A revolution,” Justin Reeves told the Millennium UN Plaza Hotel’s conference room full of women as he justified the force behind his groundbreaking film Girl Rising, promoting worldwide female empowerment. At the panel, the Lux & Eco team was joined by its partner UN campaign Girl Up, the Girl Scouts of America, Plan International, and dozens of individuals – with a promising male representation in the audience too! – to kick-off the 57th Commission on the Status of Women by opening up the discussion regarding society’s sole indicator of well-being: its girls.

The film, created by the global action campaign 10×10, highlights 10 girls living in 10 countries around the world – mostly in developing nations – as they narrate the way overcoming gender barriers and cultural restraints gave them the educational opportunities they always dreamed of, resulting in happy, healthy adulthood. With the production team’s journalistic expertise and inherent concern for humanity’s current and future condition, Girl Rising was created. The trailer alone will have audiences in tears.

[youtube http://www.youtube.com/watch?v=CdMNwhnAOrk&w=560&h=315]

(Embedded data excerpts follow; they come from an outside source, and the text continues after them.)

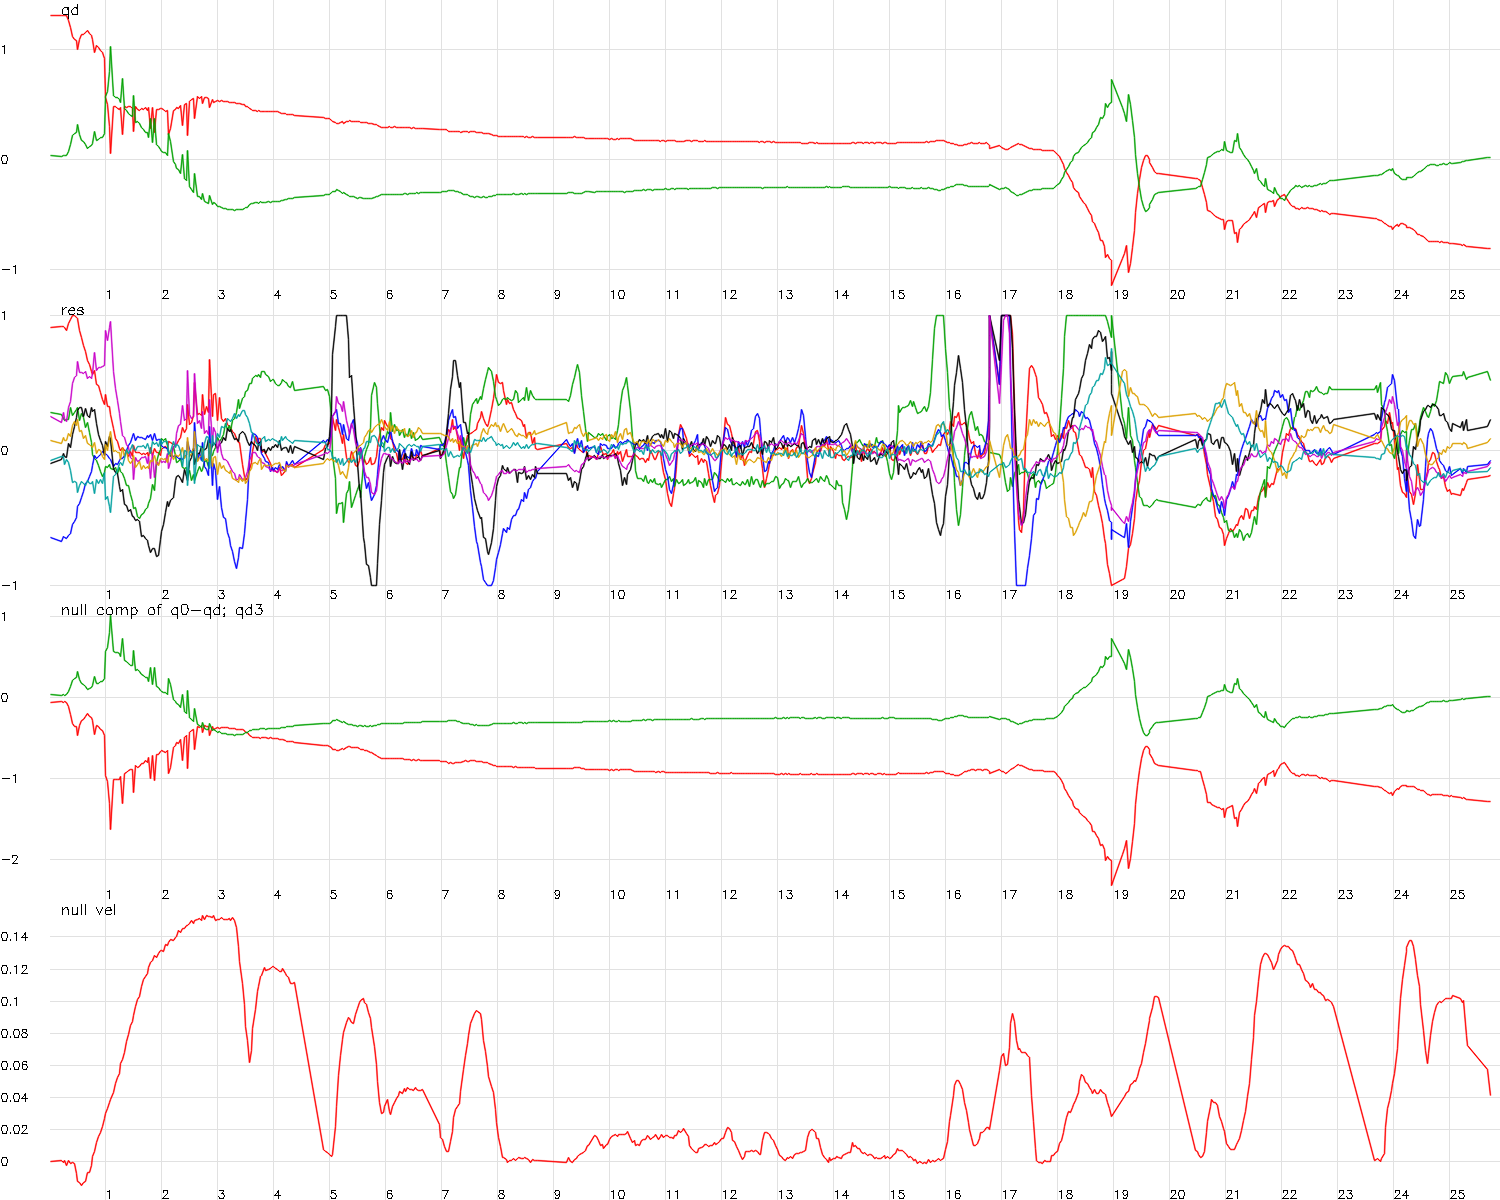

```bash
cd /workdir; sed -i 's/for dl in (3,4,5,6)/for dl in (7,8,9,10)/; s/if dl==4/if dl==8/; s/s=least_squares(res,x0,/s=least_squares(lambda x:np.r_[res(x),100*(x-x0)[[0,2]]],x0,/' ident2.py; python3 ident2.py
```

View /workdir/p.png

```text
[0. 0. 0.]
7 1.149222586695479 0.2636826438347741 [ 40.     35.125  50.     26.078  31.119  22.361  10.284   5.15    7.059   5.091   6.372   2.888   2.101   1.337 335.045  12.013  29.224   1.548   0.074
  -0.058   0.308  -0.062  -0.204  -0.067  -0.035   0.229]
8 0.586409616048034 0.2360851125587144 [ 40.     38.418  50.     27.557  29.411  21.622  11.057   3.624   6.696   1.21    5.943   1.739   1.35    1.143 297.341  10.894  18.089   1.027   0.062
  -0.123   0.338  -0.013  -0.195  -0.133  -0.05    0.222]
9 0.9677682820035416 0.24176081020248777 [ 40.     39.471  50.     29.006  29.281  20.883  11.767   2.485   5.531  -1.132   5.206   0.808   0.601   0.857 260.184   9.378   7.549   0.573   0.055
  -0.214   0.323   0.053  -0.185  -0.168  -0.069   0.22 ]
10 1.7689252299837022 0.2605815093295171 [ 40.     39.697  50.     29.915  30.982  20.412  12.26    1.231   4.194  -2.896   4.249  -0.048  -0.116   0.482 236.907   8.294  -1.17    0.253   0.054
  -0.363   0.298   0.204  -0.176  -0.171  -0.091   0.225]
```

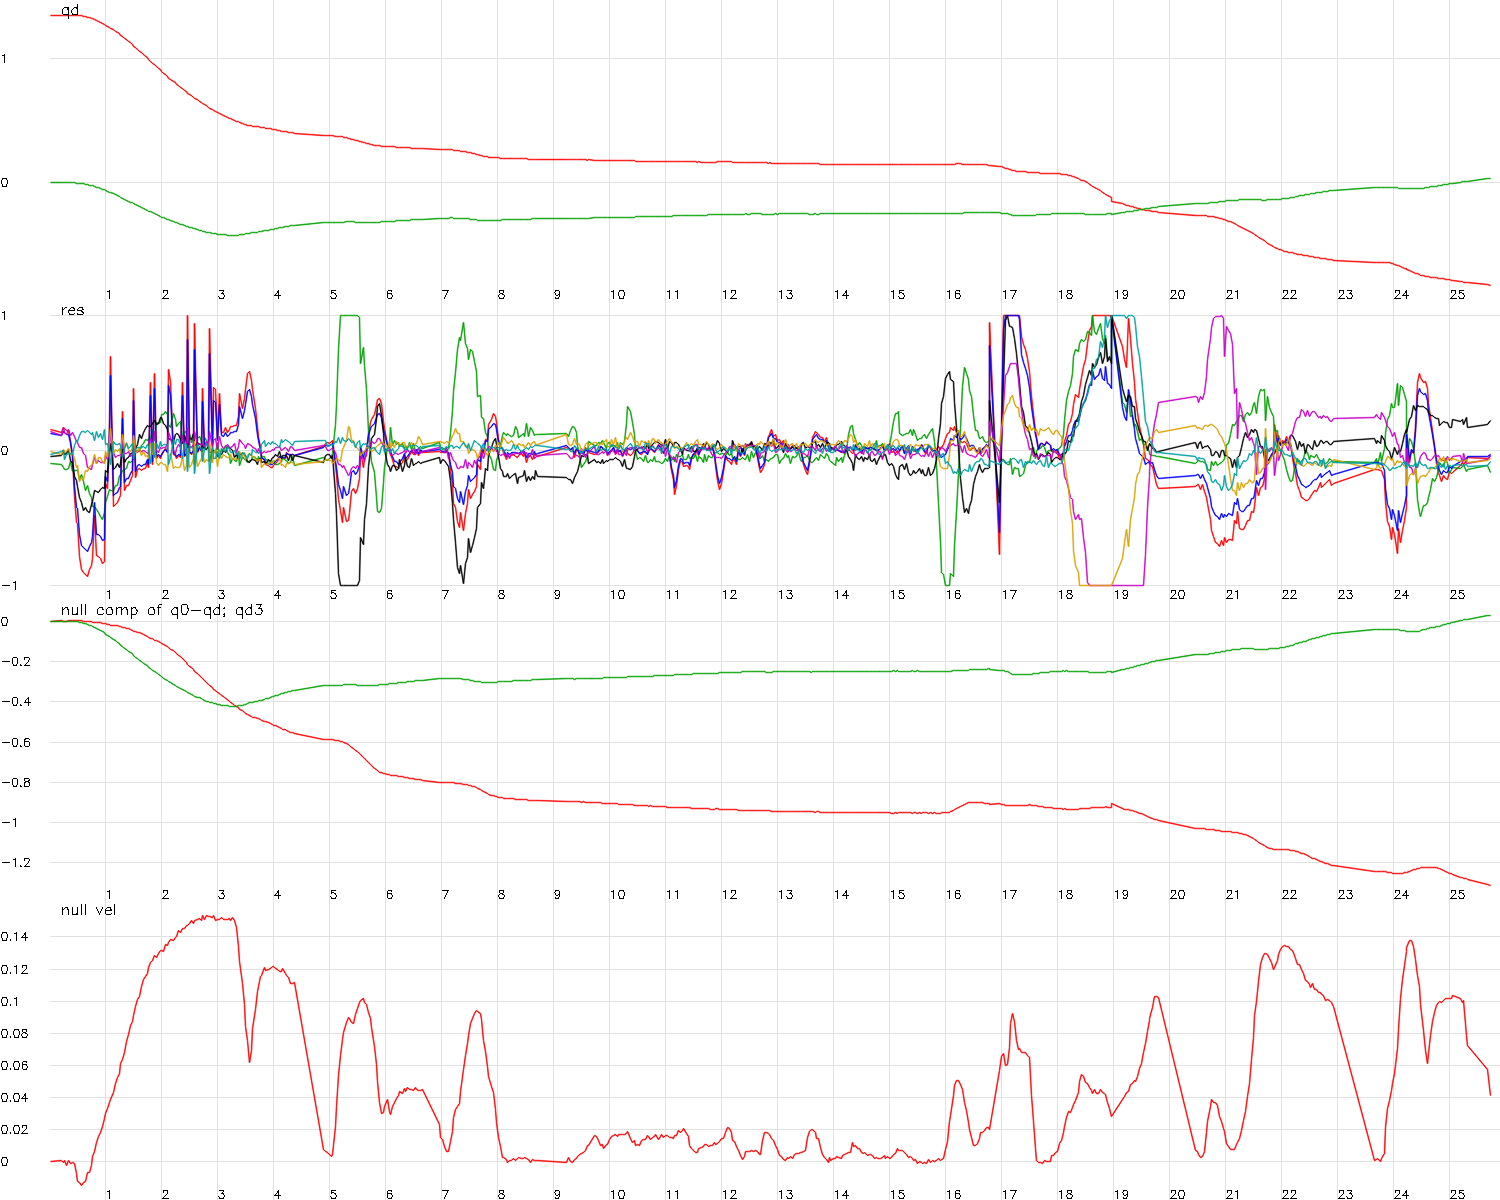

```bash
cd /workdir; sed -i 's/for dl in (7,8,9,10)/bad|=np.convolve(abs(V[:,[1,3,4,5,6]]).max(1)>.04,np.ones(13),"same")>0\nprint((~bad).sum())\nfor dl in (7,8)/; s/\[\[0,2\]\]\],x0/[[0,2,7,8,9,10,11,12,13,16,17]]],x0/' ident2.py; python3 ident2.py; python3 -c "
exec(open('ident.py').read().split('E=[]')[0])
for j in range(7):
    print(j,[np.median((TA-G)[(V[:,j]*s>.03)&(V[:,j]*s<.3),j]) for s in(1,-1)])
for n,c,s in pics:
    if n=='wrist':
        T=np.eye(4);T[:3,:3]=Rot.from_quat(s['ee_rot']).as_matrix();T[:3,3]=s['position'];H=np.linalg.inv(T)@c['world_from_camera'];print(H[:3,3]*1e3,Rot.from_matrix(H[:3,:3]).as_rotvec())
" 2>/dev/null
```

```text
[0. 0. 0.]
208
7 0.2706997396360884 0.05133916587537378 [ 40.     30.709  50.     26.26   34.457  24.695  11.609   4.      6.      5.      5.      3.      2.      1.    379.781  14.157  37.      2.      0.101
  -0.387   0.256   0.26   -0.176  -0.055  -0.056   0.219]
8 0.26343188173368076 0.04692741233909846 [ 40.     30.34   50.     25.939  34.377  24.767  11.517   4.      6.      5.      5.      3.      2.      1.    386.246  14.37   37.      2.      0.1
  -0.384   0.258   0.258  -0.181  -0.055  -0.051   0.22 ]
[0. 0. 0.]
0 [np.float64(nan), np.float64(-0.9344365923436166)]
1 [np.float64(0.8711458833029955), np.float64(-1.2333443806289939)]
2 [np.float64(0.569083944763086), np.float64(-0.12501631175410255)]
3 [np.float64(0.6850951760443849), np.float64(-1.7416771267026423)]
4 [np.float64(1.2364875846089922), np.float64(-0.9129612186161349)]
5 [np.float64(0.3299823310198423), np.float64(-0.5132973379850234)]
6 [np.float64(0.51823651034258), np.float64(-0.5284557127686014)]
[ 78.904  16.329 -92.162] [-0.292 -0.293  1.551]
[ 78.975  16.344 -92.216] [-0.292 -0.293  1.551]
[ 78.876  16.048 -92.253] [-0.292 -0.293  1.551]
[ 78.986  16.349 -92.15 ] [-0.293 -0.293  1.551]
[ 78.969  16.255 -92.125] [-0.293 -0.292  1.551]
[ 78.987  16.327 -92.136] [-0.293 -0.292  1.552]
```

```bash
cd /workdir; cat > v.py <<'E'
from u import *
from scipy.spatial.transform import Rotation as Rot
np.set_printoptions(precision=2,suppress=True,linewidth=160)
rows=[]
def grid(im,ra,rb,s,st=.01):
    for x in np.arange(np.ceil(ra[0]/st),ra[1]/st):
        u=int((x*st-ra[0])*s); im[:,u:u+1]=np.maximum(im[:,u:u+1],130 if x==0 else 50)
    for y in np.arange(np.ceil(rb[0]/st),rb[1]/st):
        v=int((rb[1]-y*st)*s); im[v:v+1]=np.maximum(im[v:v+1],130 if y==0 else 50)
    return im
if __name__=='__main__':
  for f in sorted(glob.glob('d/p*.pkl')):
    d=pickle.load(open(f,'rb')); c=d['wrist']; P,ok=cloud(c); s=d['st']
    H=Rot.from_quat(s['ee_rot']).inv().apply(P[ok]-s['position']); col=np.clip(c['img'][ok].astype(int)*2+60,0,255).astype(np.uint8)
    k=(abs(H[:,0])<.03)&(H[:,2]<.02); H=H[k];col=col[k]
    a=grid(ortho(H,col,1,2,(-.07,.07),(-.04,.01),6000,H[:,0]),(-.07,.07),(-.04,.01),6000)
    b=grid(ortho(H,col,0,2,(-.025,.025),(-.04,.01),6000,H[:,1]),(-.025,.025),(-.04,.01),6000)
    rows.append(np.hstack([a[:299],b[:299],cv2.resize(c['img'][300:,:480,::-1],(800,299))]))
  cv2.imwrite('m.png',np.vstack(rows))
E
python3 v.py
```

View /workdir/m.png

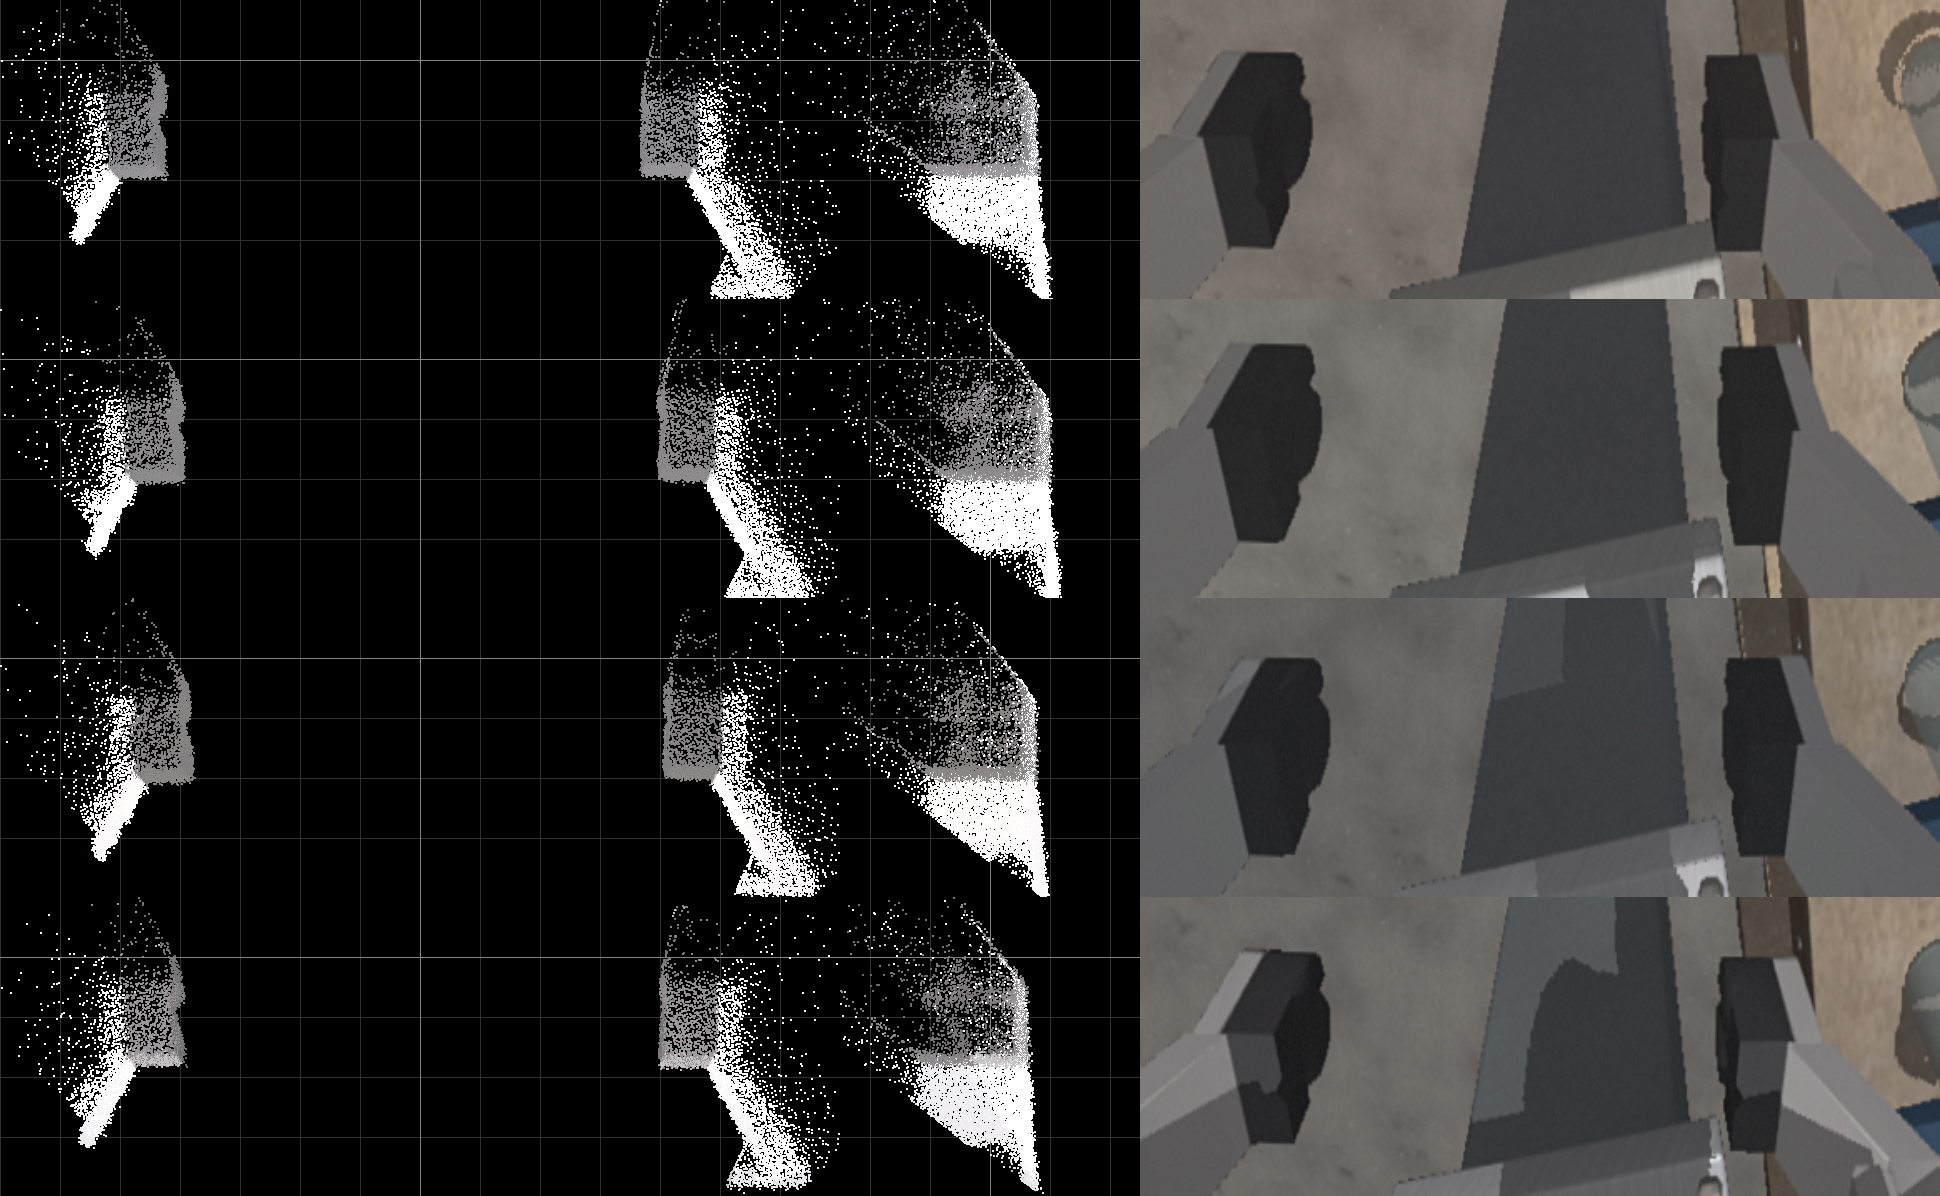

And the emotions that exude from the documentary-style scenes are undoubtedly warranted. Currently, the world’s leading cause of death between 15-19 year old girls is childbirth, an ironic atrocity. In a scenario our bodies were naturally meant to create and endure, the majority of our youth is dying – and primarily in poverty-stricken countries such as Ethiopia, Liberia, and Guatemala.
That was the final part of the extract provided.